With the rise of knowledge graph based retrieval-augmented generation (RAG) techniques such as GraphRAG and Pike-RAG, the role of knowledge graphs in enhancing the reasoning capabilities of large language models (LLMs) has become increasingly prominent. However, traditional Knowledge Graph Construction (KGC) methods face challenges like complex entity disambiguation, rigid schema definition, and insufficient cross-document knowledge integration. This paper focuses on the task of automatic document-level knowledge graph construction. It proposes the Document-level Retrieval Augmented Knowledge Graph Construction (RAKG) framework. RAKG extracts pre-entities from text chunks and utilizes these pre-entities as queries for RAG, effectively addressing the issue of long-context forgetting in LLMs and reducing the complexity of Coreference Resolution. In contrast to conventional KGC methods, RAKG more effectively captures global information and the interconnections among disparate nodes, thereby enhancing the overall performance of the model.

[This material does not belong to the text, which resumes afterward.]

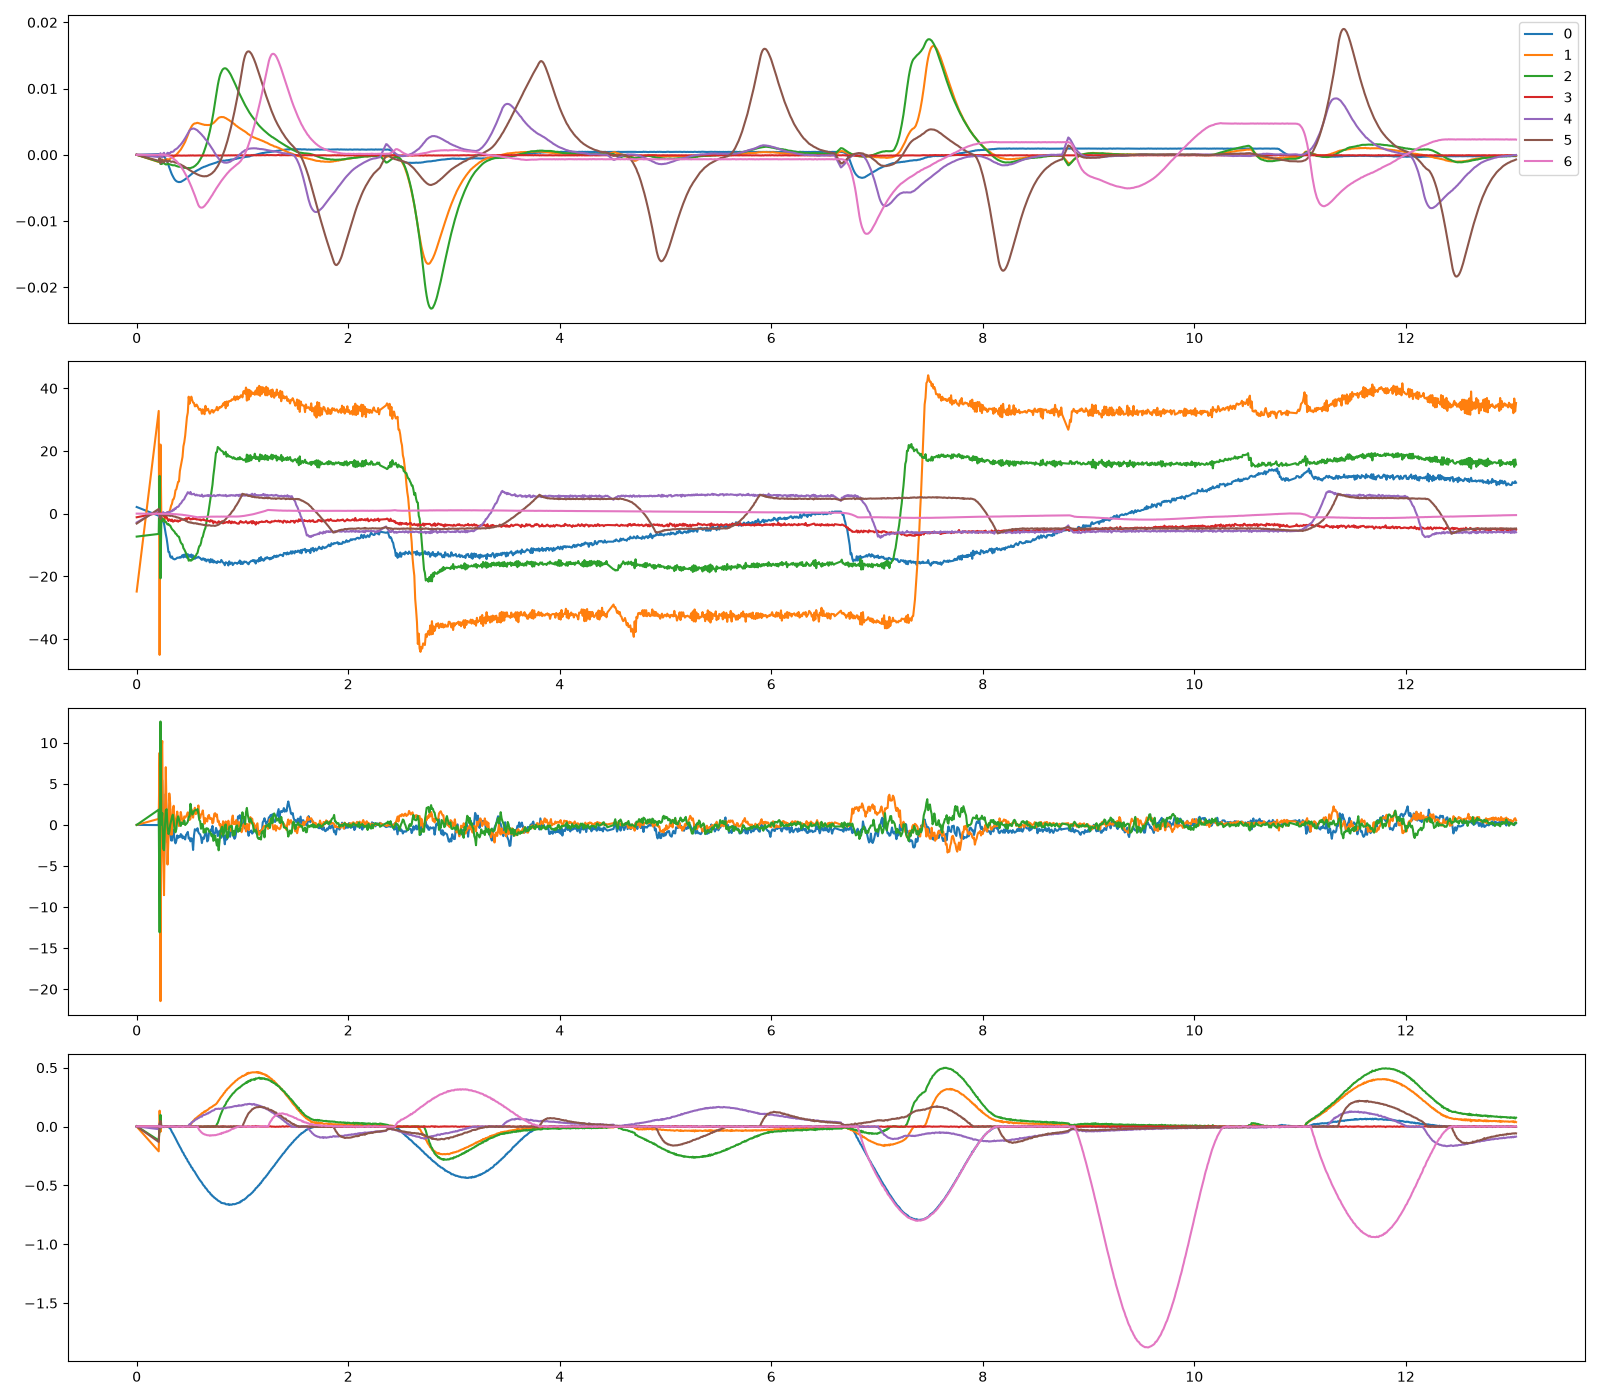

Additionally, we transfer the RAG evaluation framework to the KGC field and filter and evaluate the generated knowledge graphs, thereby avoiding incorrectly generated entities and relationships caused by hallucinations in LLMs. We further developed the MINE dataset by constructing standard knowledge graphs for each article and experimentally validated the performance of RAKG. The results show that RAKG achieves an accuracy of 95.91 % on the MINE dataset, a 6.2 % point improvement over the current best baseline, GraphRAG (89.71 %). The code is available at https://github.com/LMMApplication/RAKG.

Paper Structure

This paper contains 29 sections, 14 equations, 6 figures, 2 tables.

Figures (6)

  • Figure 1: The RAKG framework processes documents through sentence segmentation and vectorization, extracts preliminary entities, and performs entity disambiguation and vectorization. The processed entities undergo Corpus Retrospective Retrieval to obtain relevant texts and Graph Structure Retrieval to get related KG. Subsequently, LLM is employed to integrate the retrieved information for constructing relation networks, which are merged for each entity. Finally, the newly built knowledge graph is combined with the original one.
  • Figure 2: Distribution of SC scores across 105 articles for GraphRAG, KGGen, and RAKG on the MINE dataset. The results demonstrate that RAKG achieves an accuracy of 95.81%, outperforming KGGen (86.48%) and GraphRAG (89.71%).
  • Figure 3: This visualisation of the experimental results shows the entity density and relation richness of knowledge graphs generated by RAKG, GraphRAG, and KGGen. The results indicate that RAKG produces more dense entities and richer relations than GraphRAG and KGGen.
  • Figure 4: The process of LLM as judge: Extracted entities are checked against the source text to eliminate hallucinations. The retriever uses entities to fetch relevant texts and KG, building a relation network. This network is then verified for consistency with the retrieved information.
  • Figure 5: Results of LLM as judge: The pass rate for entities is around 91.33%, and the pass rate for relation networks is approximately 94.51%.